Il restait à pouvoir organiser le combat et parvenir à l’obtenir pour le Burkina. Donc, toute mon énergie depuis lors a été focalisée là-dessus. C’est un sentiment de fierté d’avoir pu atteindre ce niveau en dépit des difficultés », se réjouit-il. Ce sacre marque surtout le début d’une nouvelle étape dans la carrière de l’athlète de 34 ans qui a le regard désormais tourné vers un titre mondial. Un défi à grand enjeu pour l’homme. « Depuis que je me suis mis en tête de relever le défi de contribuer à faire renaître la boxe au Burkina, j’ai mis de côté tout ce qui est passe-temps. C’est salle de gym et domicile.

Mais peut-être qu’avec ce nouveau succès, on va souffler un peu et repartir rapidement », confie-t-il. Au regard de ses qualités d’homme et de sportif, ils sont nombreux à être confiants quant à la bonne suite de son aventure. Anasse Koanda est son manager. « C’est un jeune respectueux, courageux qui aime les défis, assidu et très sociable. Il est très calme et observe beaucoup. Un calme qui, par moment, m’inquiète lorsqu’il ne me parle pas, mais c’est sa manière de se maîtriser. Nous appellerons cela un calme olympien qui ne s’obtient qu’après beaucoup de pratique sur soi », fait savoir camarade Koanda.

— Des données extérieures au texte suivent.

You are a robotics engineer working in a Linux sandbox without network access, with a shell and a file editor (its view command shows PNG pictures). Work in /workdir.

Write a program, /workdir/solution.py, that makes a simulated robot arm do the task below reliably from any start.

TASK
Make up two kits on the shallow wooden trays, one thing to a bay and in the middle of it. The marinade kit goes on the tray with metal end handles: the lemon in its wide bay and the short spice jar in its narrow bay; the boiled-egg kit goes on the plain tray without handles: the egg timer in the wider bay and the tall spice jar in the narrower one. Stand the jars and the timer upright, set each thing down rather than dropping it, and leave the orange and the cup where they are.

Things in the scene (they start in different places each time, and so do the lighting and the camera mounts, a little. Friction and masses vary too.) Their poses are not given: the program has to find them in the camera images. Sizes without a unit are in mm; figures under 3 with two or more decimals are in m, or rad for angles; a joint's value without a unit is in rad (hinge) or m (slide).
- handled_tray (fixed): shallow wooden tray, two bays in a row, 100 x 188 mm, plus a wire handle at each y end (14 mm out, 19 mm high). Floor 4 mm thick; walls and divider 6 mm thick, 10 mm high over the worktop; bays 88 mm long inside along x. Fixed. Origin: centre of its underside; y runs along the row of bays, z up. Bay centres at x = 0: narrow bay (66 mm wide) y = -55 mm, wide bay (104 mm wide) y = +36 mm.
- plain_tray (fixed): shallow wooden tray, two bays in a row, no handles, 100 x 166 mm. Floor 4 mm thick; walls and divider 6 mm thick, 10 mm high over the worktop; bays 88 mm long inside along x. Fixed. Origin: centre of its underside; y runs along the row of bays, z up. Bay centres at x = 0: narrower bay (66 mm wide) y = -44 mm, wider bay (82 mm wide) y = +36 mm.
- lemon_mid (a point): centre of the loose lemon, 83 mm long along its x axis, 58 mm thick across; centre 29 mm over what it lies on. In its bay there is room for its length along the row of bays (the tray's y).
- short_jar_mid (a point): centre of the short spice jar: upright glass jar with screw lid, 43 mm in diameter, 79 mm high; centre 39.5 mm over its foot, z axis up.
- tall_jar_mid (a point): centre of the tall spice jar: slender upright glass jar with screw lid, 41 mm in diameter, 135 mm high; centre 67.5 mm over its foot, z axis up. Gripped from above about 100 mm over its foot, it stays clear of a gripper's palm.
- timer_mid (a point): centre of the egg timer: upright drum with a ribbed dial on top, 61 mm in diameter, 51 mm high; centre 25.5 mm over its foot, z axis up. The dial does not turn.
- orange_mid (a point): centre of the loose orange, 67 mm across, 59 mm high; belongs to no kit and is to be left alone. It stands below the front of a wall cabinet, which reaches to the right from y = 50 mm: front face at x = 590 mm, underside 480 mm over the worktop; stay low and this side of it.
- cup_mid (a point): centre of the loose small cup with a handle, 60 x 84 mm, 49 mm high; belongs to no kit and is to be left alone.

Le coach du club de boxe de l’USFA, Saïdou Bandé, dont les protégés ont affronté Le Percuteur à plusieurs reprises quand il évoluait en amateur retient de l’homme, un sportif pétri de talent qui aime son travail. « Il est toujours à l’écoute de son coach. Sur le plan technique, il a une bonne taille, donc doté de rallonges qui lui donnent un avantage sur ses adversaires qui pèsent mais qui n’ont pas la même taille. Il se déplace très souvent en diagonal pour donner ses coups, ce qui fait aussi sa force car cela perturbe beaucoup ses adversaires », témoigne le technicien.

Le prochain challenge c’est la défense de la ceinture au plus tard dans six mois. Du côté de la fédération, l’on s’active pour que ce rendez-vous soit un succès. « C’est quelqu’un qui est discipliné sportivement. Sa carrière promet. Déjà, nous avons des contacts dans la sous-région qui le demandent pour des combats et cela augure de lendemains meilleurs pour lui », indique le directeur technique national de la fédération burkinabè de boxe, Wendgouda Pierre Bouda.